But here is an artist. He desires to paint you the dreamiest, shadiest, quietest, most enchanting bit of romantic landscape in all the valley of the Saco. What is the chief element he employs? There stand his trees, each with a hollow trunk, as if a hermit and a crucifix were within; and here sleeps his meadow, and there sleep his cattle; and up from yonder cottage goes a sleepy smoke. Deep into distant woodlands winds a mazy way, reaching to overlapping spurs of mountains bathed in their hill-side blue. But though the picture lies thus tranced, and though this pine-tree shakes down its sighs like leaves upon this shepherd's head, yet all were vain, unless the shepherd's eye were fixed upon the magic stream before him. Go visit the Prairies in June, when for scores on scores of miles you wade knee-deep among Tiger-lilies—what is the one charm wanting?—Water—there is not a drop of water there! Were Niagara but a cataract of sand, would you travel your thousand miles to see it?
Why did the poor poet of Tennessee, upon suddenly receiving two handfuls of silver, deliberate whether to buy him a coat, which he sadly needed, or invest his money in a pedestrian trip to Rockaway Beach?
Why is almost every robust healthy boy with a robust healthy soul in him, at some time or other crazy to go to sea?
Why upon your first voyage as a passenger, did you yourself feel such a mystical vibration, when first told that you and your ship were now out of sight of land?
Why did the old Persians hold the sea holy?
Why did the Greeks give it a separate deity, and own brother of Jove?
Surely all this is not without meaning. And still deeper the meaning of that story of Narcissus, who because he could not grasp the tormenting, mild image he saw in the fountain, plunged into it and was drowned. But that same image, we ourselves see in all rivers and oceans. It is the image of the ungraspable phantom of life; and this is the key to it all.
 
readers of this thread might enjoy these youtube channels:

Acorn to Arabella, in which two guys build a 38' Ketch almost entirely from scratch. Logging trees, milling lumber, pouring lead etc. They've got a fantastic donor boat for most of the hardware/fittings. Lead keel is done and timber keel is going on as soon as the weather warms up .

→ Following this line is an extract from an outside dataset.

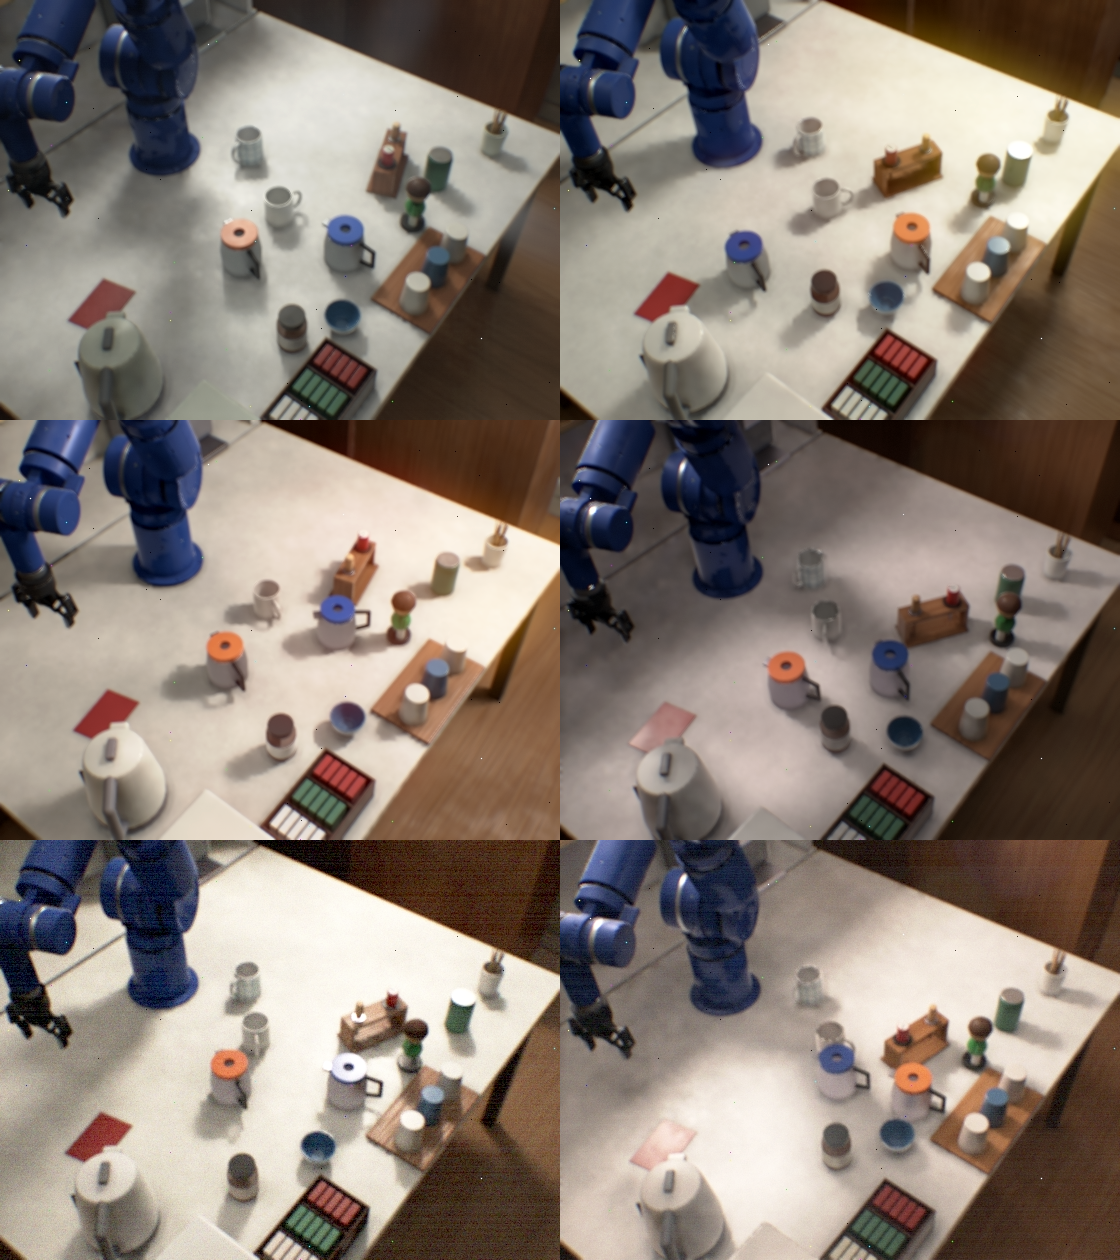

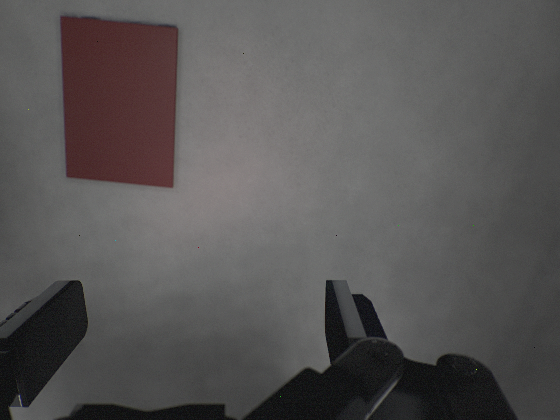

Tally Ho is a 47’ 107-year-old Albert Strange designed Gaff Cutter, which one guy (from Bristol, working in Washington State) + helpers is rebuilding. Almost entirely, given the state of her.

I like watching people make things and boats are very interesting things to make :)
 
There are quite a few boat building YouTube channels of varying quality out there. I do love a good bit of shipwrighting :)

Will have a look at those two Crispy :thumbs:
 
How does one learn navigation and the rules of the sea. ?

Not that I'm ever going to be piloting anything of any great draft, or paying for posh moorings in a "port de plaisance", but who knows, I may be forced into such places by the weather or misjudging the tides.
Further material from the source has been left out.